Над ковром висела полка с детскими книгами, которые Маша отказывалась отдавать, потому что втайне от матери читала иногда по пять-десять страниц, вытащив в любое время наобум какой-нибудь из затертых корешков и открыв на произвольной странице. Иногда это был сэр Конан Дойль, иногда Джейн Остин или одна из сестер Бронте. Прочитать почти заученные наизусть родные страницы было тем же, чем для других – просмотреть с ностальгической улыбкой альбом с детскими фотографиями. А вот альбомы Маша смотреть как раз таки не любила. Тяжкое было занятие. Фотографии до двенадцати лет – потому что на них был папа. Фотографии от двенадцати и старше – потому что папы на них не было.

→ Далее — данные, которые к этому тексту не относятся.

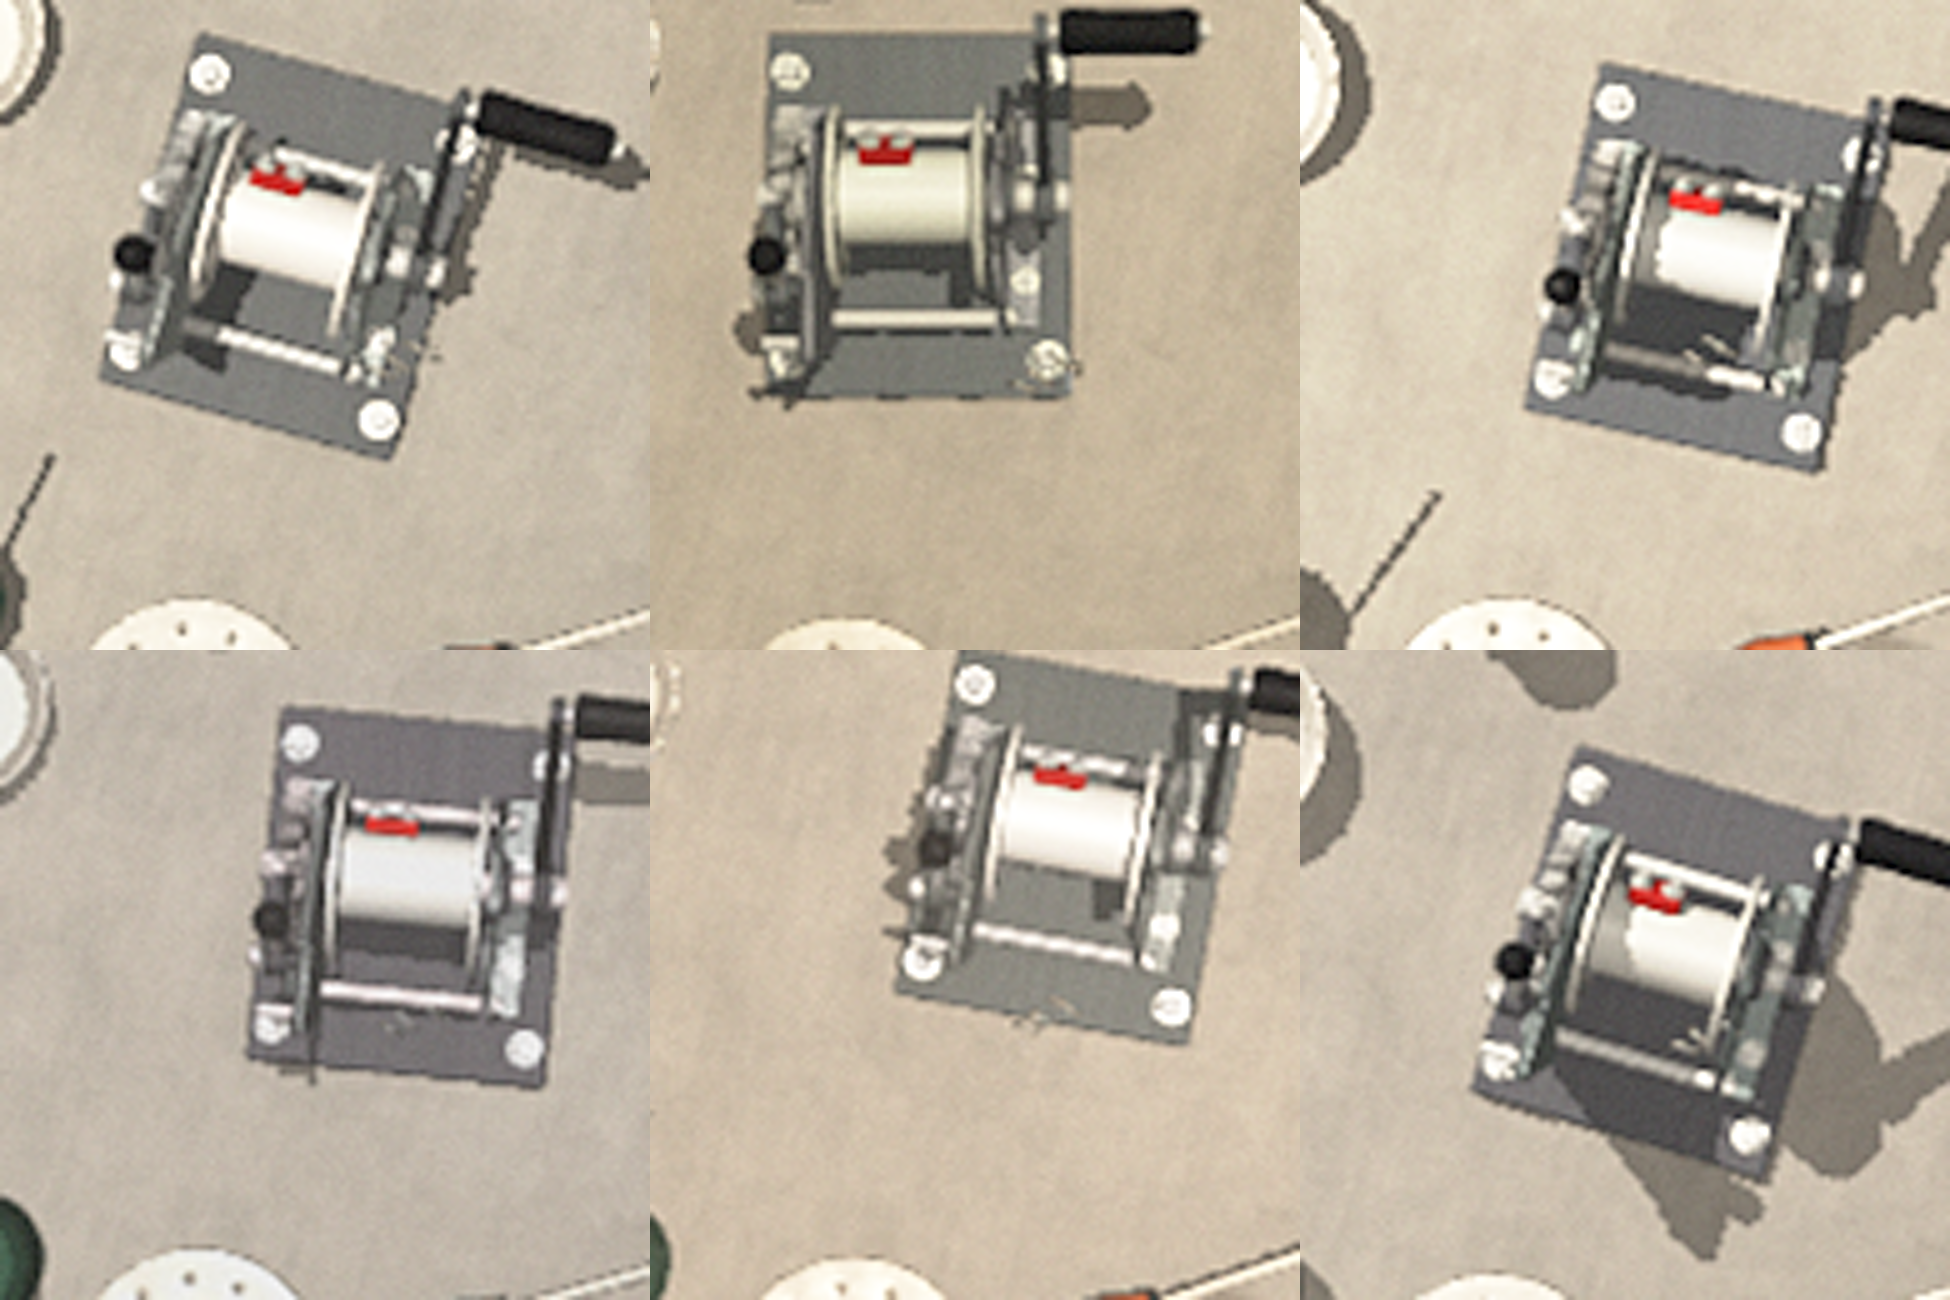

За стеной послышались шорох и придыхание, и Маша, как всегда, инстинктивно от стенки отодвинулась. Ей казалось отвратительным прикосновение – пусть даже через стенку – с тем действом, которое ее мать, всегда выбиравшая четкие определения для всего и вся, называла с какой-то фальшивой приторностью «избавлением от одиночества». Насколько Маша могла услышать – о эти некапитальные стены! – процесс избавления от одиночества у мамы происходил пару раз в неделю. И в эти моменты Маша чувствовала себя не выпускницей-краснодипломницей, умницей и почти красавицей, а девочкой, забытой на перроне и растерянно смотрящей вслед уходящей электричке.
Это было очень неприятное и унизительное чувство. Глупо было обвинять чужого человека, что мылся у них в ванной и варил по своему, особому рецепту кофе на их кухне, что он – что? Занял место папы? Или что он – просто – не папа. Да, вот так. НЕПАПА. Непапа чувствовал Машин антагонизм и, как медик и человек с высшим психологическим, находил для Маши оправдания перед мамой, в душу не лез и дарил дурацкие подарки: например, этот будильник, проигрывающий каждое утро такты из джазовой композиции Глена Миллера.
Будильник взорвался оптимистичным проигрышем, и Маша мстительно дала ему доиграть до конца. В наступившей тишине в соседней комнате шорохи тоже сошли на нет. Маша усмехнулась и потянулась: Глен Миллер, он – как Непапа. Отличный джазист, но не каждое же утро! Маша забрала с прикроватного столика часы, буднично кивнула фотографии на стене – мужчине с вытянутым, тонким лицом и ироничным прищуром, чья начинающаяся лысина делала лоб еще более высоким.
«Доброе утро, папочка, – сказала Маша. – Почему же ты дал себя убить?»